I first met him at Sacramento County Hospital. He was my attending physician during my first deliveries there. One day three of us interns invited him to join us in our quarters for a card game, which he assumed would be bridge. He lost to the lowly interns that night in a game of poker, and the amount grew in the telling. From that day our friendship grew. He loaned me his office two afternoons a week while my office was being constructed. He was a warm, gentle, caring man.

Harold had numerous interests, many dating back to his days on the wheat ranch. He grew peaches, figs, kiwis, and specimen orchids in two greenhouses in his back yard. He and his wife won so many awards for their orchids and arrangements that, in embarrassment, he stopped entering shows.
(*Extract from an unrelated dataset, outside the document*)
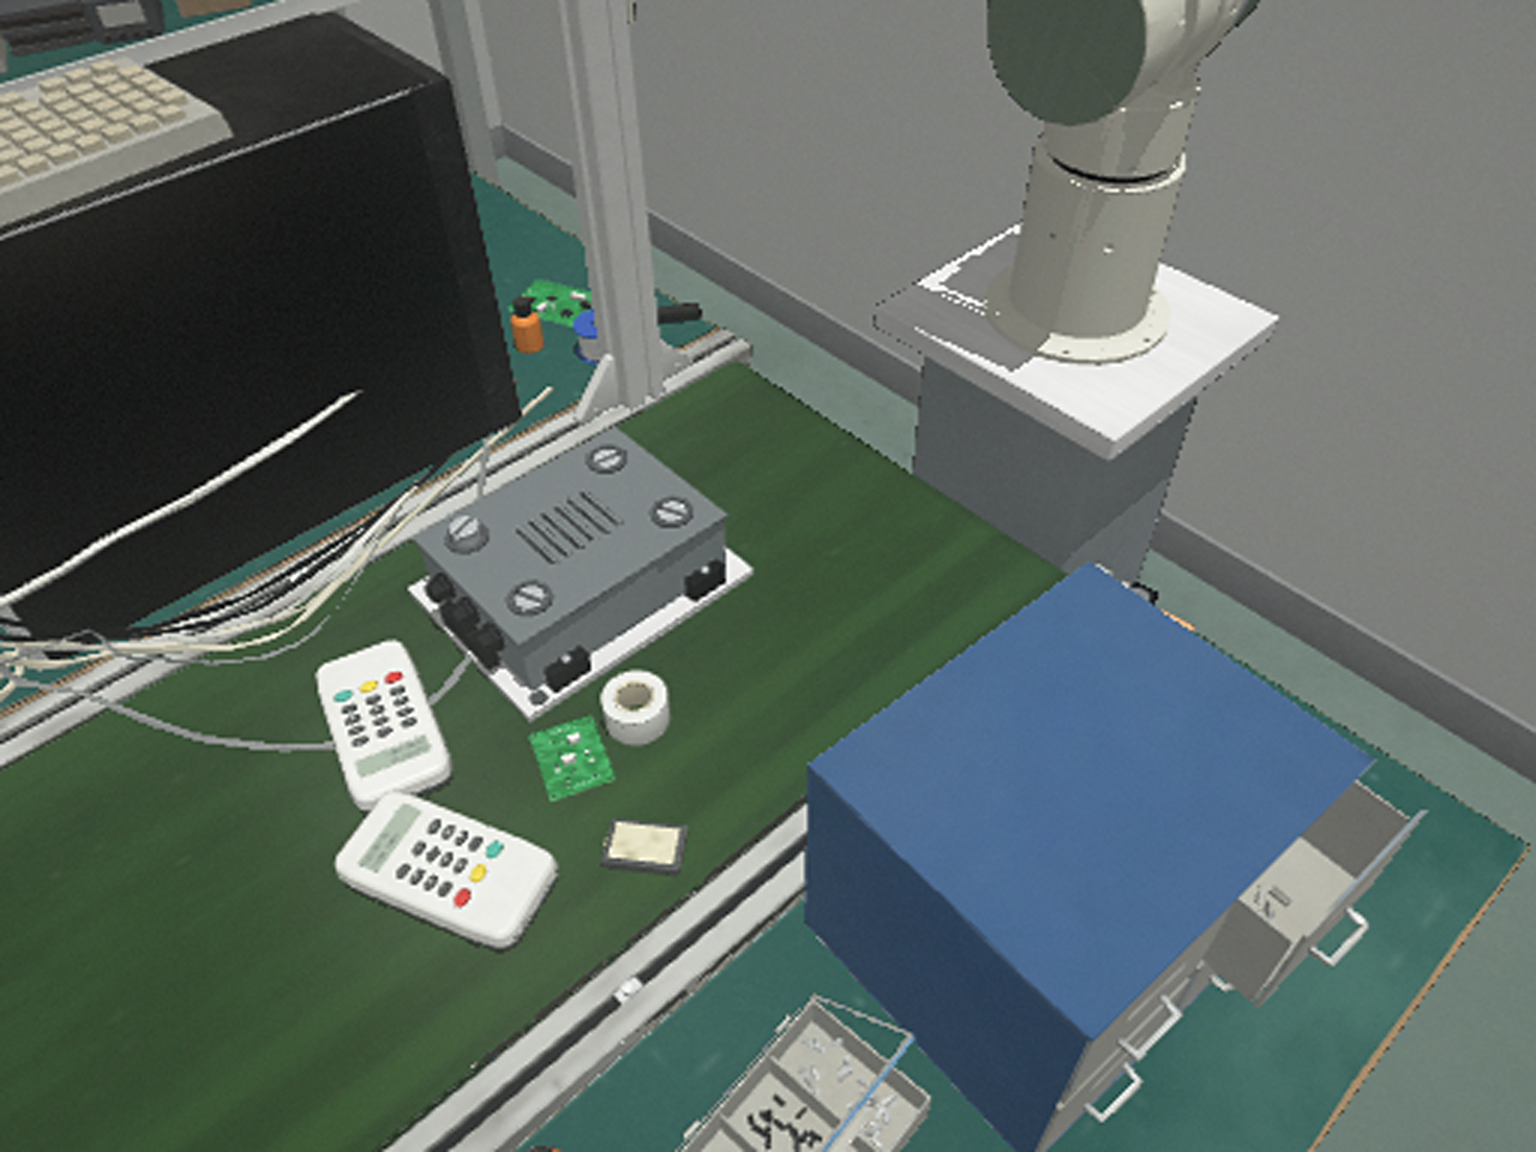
An intense interest was wine. He owned six acres of chardonnay and pinot noir grapes on a mountain top near Saratoga, and was an investors in the nearby Mount Eden Vineyards along with several other Sacramento doctors. I remember warmly a large party he gave there to celebrate the year's grape harvest. A kid goat was barbecued on a long wooden spit over an open pit of coals. For several hours we took turns rotating the spit by hand. The smoke got in our eyes, but we were rewarded with only the best wines on that day - and on every other day of his life that he served wine. Harold was a master at blind tastings; he often could name the grape, the vineyard, and sometimes even the year.

Harold and I called our years of practice the Golden Years. We felt among us a deep professional comradeship. Every year we had a Founders' Day banquet of the medical society. One of the best was in 1968, its 100th anniversary. Harold served on the committee that secured Danny Thomas for the evening's entertainment. In those years, doctors had time each morning for coffee together at the hospitals after rounds. There were warm exchanges about friends and families, life and medicine, wit; a few curbstone consultations thrown in.

Harold and Margaret were married over 64 years and had two children, Hans and Karyn, and a grandson, Robert. They remain my very good friends. I miss Harold and those golden years of medicine.